In the mountains of local Vietnam, a goliath combine of hands lifts a brilliant string of walkway high over the clifftops, as though the mountain itself has grown limbs.”I feel like I’m strolling on mists,” said Vuong Thuy Linh, a vacationer from Hanoi. “It’s so exceptional”.
Cau Vang or the “Brilliant Bridge” in Vietnam’s Ba Na Hills has pulled in scores of sightseers since it opened in June, anxious to see a novel bit of engineering acclaimed for its uncommon design.The walker walkway, outlined by TA Landscape Architecture in Ho Chi Minh City, sits at more than 1,000 meters (3,280 feet) above ocean level and stretches out over the treetops from the edge of a verdant bluff face, offering travelers continuous perspectives of the grand scene underneath.

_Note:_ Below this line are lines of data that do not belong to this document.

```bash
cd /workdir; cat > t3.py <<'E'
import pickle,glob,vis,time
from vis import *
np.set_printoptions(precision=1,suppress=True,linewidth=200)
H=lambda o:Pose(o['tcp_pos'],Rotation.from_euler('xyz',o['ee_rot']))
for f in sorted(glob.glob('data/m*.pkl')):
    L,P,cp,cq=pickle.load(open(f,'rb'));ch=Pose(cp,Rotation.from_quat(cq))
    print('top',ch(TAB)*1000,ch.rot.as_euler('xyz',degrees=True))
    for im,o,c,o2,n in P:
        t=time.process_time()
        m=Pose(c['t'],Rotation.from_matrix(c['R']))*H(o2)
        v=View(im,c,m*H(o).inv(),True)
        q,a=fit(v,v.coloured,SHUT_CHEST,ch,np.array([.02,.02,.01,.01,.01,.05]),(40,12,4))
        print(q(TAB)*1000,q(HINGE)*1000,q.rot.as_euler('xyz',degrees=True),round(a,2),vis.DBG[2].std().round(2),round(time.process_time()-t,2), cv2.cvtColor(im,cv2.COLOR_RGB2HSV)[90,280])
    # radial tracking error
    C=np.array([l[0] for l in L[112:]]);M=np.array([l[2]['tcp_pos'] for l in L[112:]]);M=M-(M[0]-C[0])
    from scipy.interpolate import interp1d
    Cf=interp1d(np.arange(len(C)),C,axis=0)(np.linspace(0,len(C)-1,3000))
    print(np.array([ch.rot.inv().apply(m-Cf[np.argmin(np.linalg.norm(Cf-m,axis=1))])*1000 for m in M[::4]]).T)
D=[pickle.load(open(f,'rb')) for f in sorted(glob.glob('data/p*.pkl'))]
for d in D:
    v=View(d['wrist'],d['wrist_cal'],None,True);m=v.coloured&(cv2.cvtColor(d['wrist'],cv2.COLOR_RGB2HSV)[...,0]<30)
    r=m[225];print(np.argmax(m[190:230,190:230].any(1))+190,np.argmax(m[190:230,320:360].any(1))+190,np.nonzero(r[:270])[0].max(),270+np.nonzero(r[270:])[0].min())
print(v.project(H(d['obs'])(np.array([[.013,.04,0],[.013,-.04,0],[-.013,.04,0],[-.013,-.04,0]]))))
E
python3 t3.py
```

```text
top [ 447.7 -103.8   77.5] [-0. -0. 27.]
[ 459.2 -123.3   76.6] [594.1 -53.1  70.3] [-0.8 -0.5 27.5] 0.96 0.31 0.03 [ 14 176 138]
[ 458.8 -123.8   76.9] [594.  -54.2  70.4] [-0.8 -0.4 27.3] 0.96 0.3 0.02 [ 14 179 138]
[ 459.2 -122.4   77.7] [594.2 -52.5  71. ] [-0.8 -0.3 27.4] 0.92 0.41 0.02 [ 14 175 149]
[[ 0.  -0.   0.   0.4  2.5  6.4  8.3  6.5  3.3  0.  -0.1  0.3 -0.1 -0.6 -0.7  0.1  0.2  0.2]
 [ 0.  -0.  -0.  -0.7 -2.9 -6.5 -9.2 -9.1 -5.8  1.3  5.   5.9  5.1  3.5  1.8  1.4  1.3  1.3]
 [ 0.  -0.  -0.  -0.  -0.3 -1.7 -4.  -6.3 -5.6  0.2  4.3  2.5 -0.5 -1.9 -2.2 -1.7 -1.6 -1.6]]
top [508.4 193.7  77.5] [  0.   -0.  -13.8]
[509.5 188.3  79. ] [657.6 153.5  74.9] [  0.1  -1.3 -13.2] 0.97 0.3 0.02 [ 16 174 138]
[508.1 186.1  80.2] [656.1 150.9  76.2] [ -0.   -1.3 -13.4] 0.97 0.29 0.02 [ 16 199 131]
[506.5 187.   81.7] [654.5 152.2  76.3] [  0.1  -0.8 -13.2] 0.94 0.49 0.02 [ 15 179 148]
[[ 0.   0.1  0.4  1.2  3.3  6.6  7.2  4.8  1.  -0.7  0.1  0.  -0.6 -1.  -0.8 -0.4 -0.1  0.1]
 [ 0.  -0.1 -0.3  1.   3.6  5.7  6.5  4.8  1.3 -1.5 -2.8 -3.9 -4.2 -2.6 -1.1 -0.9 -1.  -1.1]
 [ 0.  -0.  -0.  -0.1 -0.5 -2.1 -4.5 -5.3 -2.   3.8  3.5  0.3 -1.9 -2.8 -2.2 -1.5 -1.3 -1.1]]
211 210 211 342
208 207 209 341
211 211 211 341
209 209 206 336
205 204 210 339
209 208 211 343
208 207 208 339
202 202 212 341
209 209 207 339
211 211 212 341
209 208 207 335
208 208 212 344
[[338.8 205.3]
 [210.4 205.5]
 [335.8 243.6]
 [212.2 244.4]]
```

The extension was intended to summon the picture of the “monster hands of Gods, hauling a portion of gold out of the land,” said Vu Viet Anh, Design Principal at TA Landscape Architecture.The Ba Na Hills, a prominent escape for the French amid the frontier control of Vietnam, got more than 2.7 million guests a year ago, as indicated by the Vietnam National Administration of Tourism.But it is the Golden Bridge and its backings – two colossal stone-hued human hands styled so that it looks as though the wilderness is attempting to recover them – which have accumulated the most consideration from guests.